2. Realistic Image Generation: An advanced generative model, trained in a unique way, transforms these synthetic masks into highly realistic microscopic images while maintaining consistency in object appearance.
3. Specialized Model Training: The synthetic masks and generated images are combined to create a dataset used to train a specialized model for image segmentation.
The research was led by Guido Gerig, Institute Professor of Computer Science and Engineering and Biomedical Engineering, alongside PhD students Shijie Li and Mengwei Ren, as well as Thomas Ach at University Hospital Bonn. The three NYU Tandon researchers are also members of the Visualization and Data Analytics (VIDA) Research Center.
The researchers tested their method on a publicly available dataset and found that their approach produced more diverse and realistic images compared to conventional methods, all while maintaining a strong connection between the input annotations and the generated images. Importantly, when compared to models trained using other methods, their models, trained on synthetic data, outperformed them significantly. Moreover, their framework achieved results on par with models trained using labor-intensive, highly detailed annotations.

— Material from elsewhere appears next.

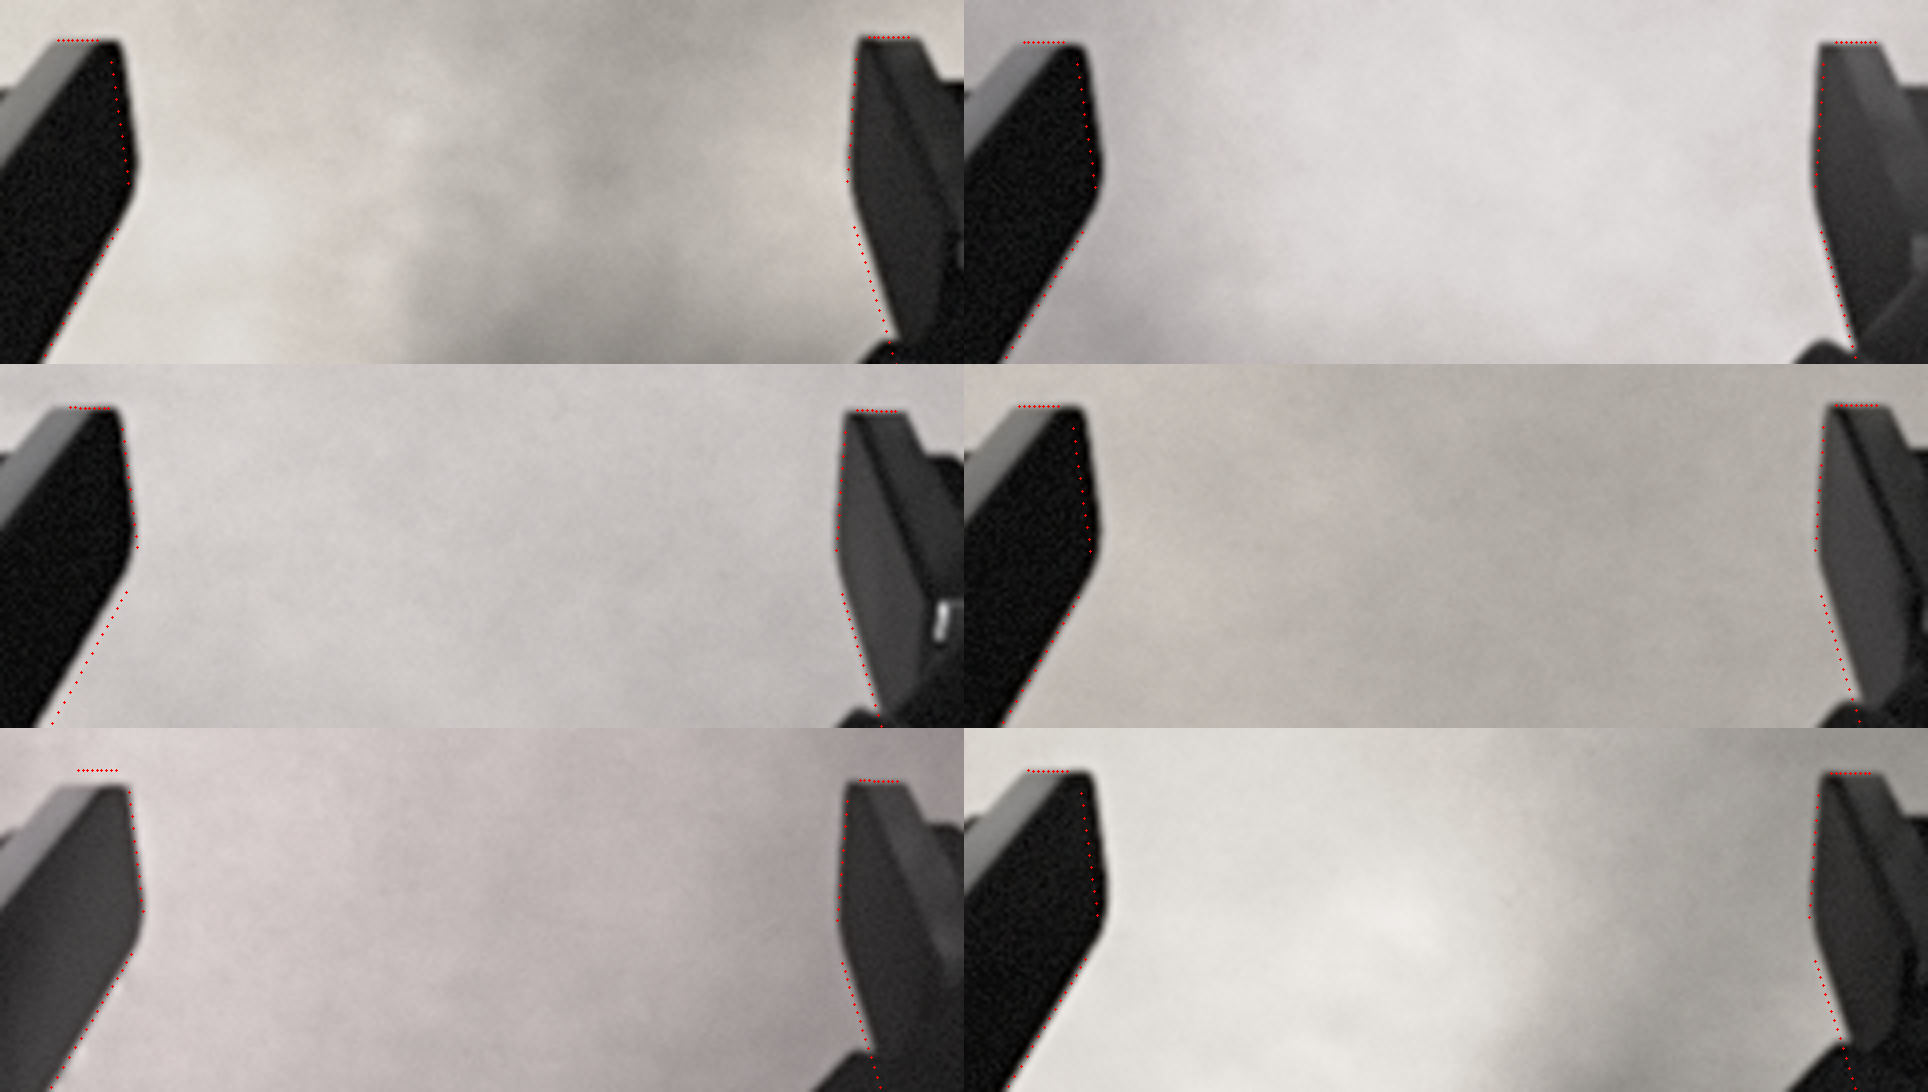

This research highlights the potential of using simplified annotations and synthetic data to streamline the process of segmenting microscopic images, potentially reducing the need for extensive manual annotation efforts. The research, in collaboration with the Ophthalmology department at University Hospital Bonn, is a first step in a collaboration to finally process three dimensional retinal cell images of the human eye from subjects diagnosed for age-related macular degeneration (AMD), a leading cause of vision loss in older adults.
The code for this method is publicly available for further exploration and implementation.
“Microscopy Image Segmentation via Point and Shape Regularized Data Synthesis.” S Li, M Ren, T Ach, G Gerig. arXiv preprint, arXiv:2308.09835, 2023.